Electrochemical and Chemical Reactivities of Titanium Oxide-Based Materials with a Chloroaluminate Ionic Liquid Electrolyte for Aluminum Batteries

By selecting three different types of electrode materials, we intended to better understand the Al3+ intercalation chemistry of titanium oxide-based frameworks with an acidic chloroaluminate electrolyte. In agreement with previous reports, we confirmed that the native interstitial sites of anatase TiO2 are less prone to accommodate Al3+ than Li+ or Na+ ions, while introducing cationic vacancies largely increases the electrochemical storage capacity.
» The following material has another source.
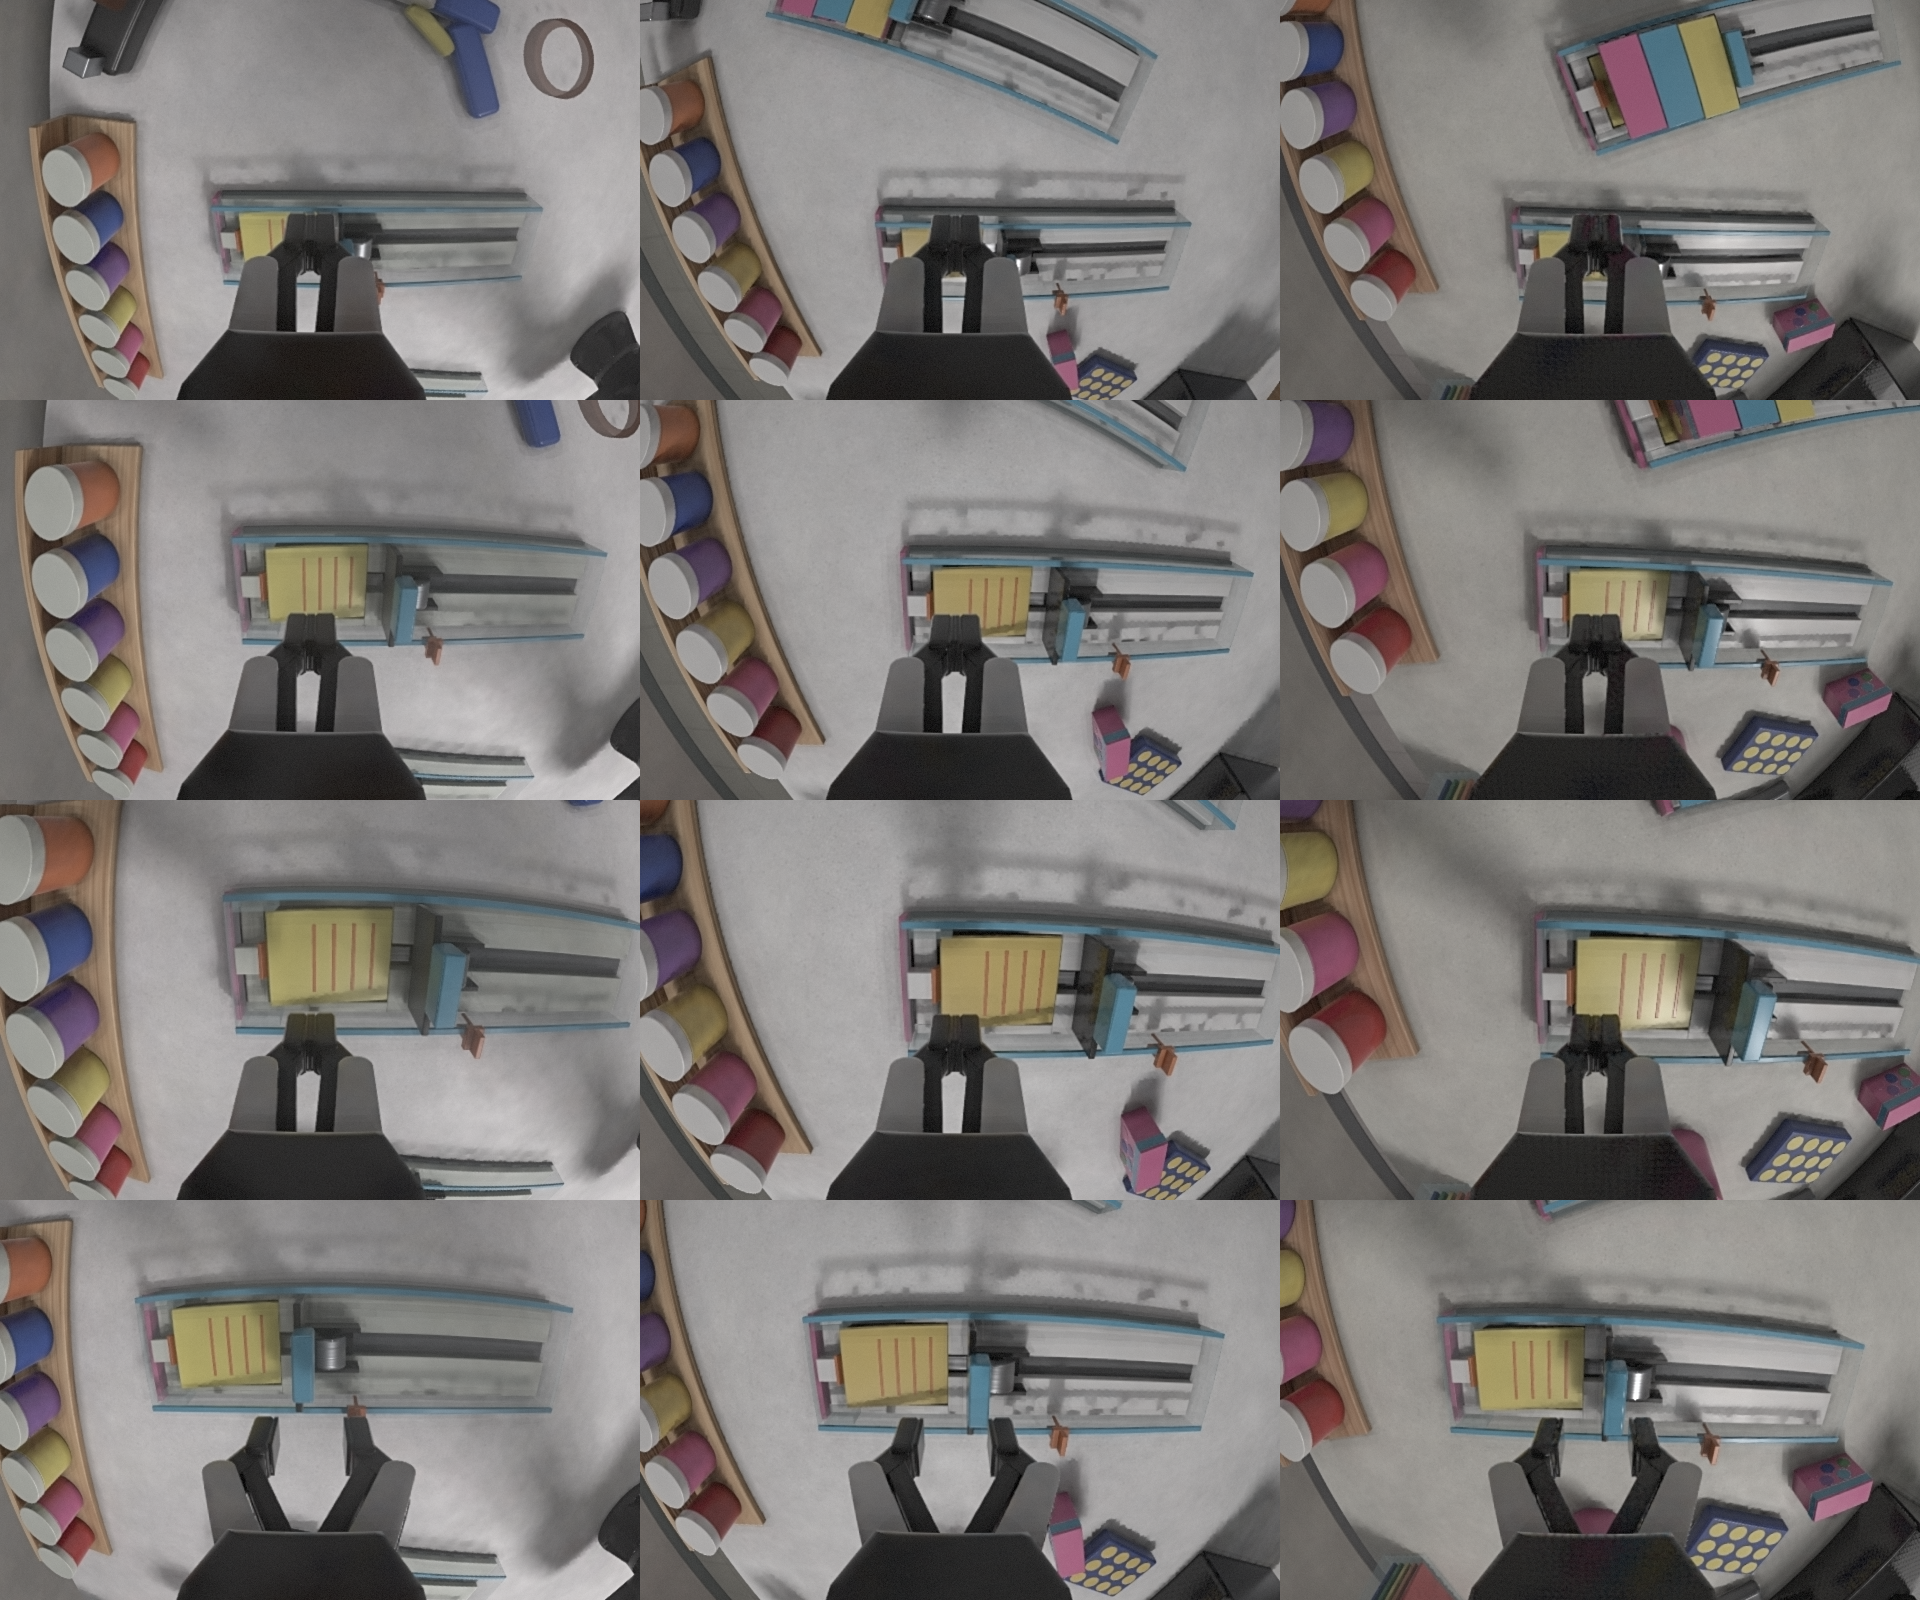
Upon the first cycle, the highest reversible capacity, up to 277 mAh/g, was obtained for a hydrated layered structure featuring cationic vacancies. Total scattering data showed that the insertion of Al3+ ions induced a strong distortion of the framework. In addition, combined 27Al MAS NMR and DFT calculations revealed that in oxy-hydroxylated vacant sites, the coordination mode of Al3+ ions depends on the arrangement of anions around vacancies inducing the occurrence of 4-, 5-, and 6-fold coordination modes. Further cycling experiments revealed a progressive capacity fading for all electrode materials. Using cyclic voltammetry on the used electrolyte, we evidenced that a partial dissolution has occurred, which is more pronounced for the layered hydrate compound, and that solubilized species are electrochemically active, giving rise to specific signatures in both CVs and galvanostatic experiments. Raman spectroscopy enabled us to characterize these species, which are derived from the Ti–Cl system. The solubilized species, however, eventually precipitated, as shown by a purple deposit observed on the separator and tentatively assigned to TiCl3, known to be insoluble in this medium. By providing further information on the Al3+ intercalation chemistry and a better understanding of the electrochemical and chemical reactivities of electrode materials, this work will enable progress to be made in the development of aluminum-ion batteries.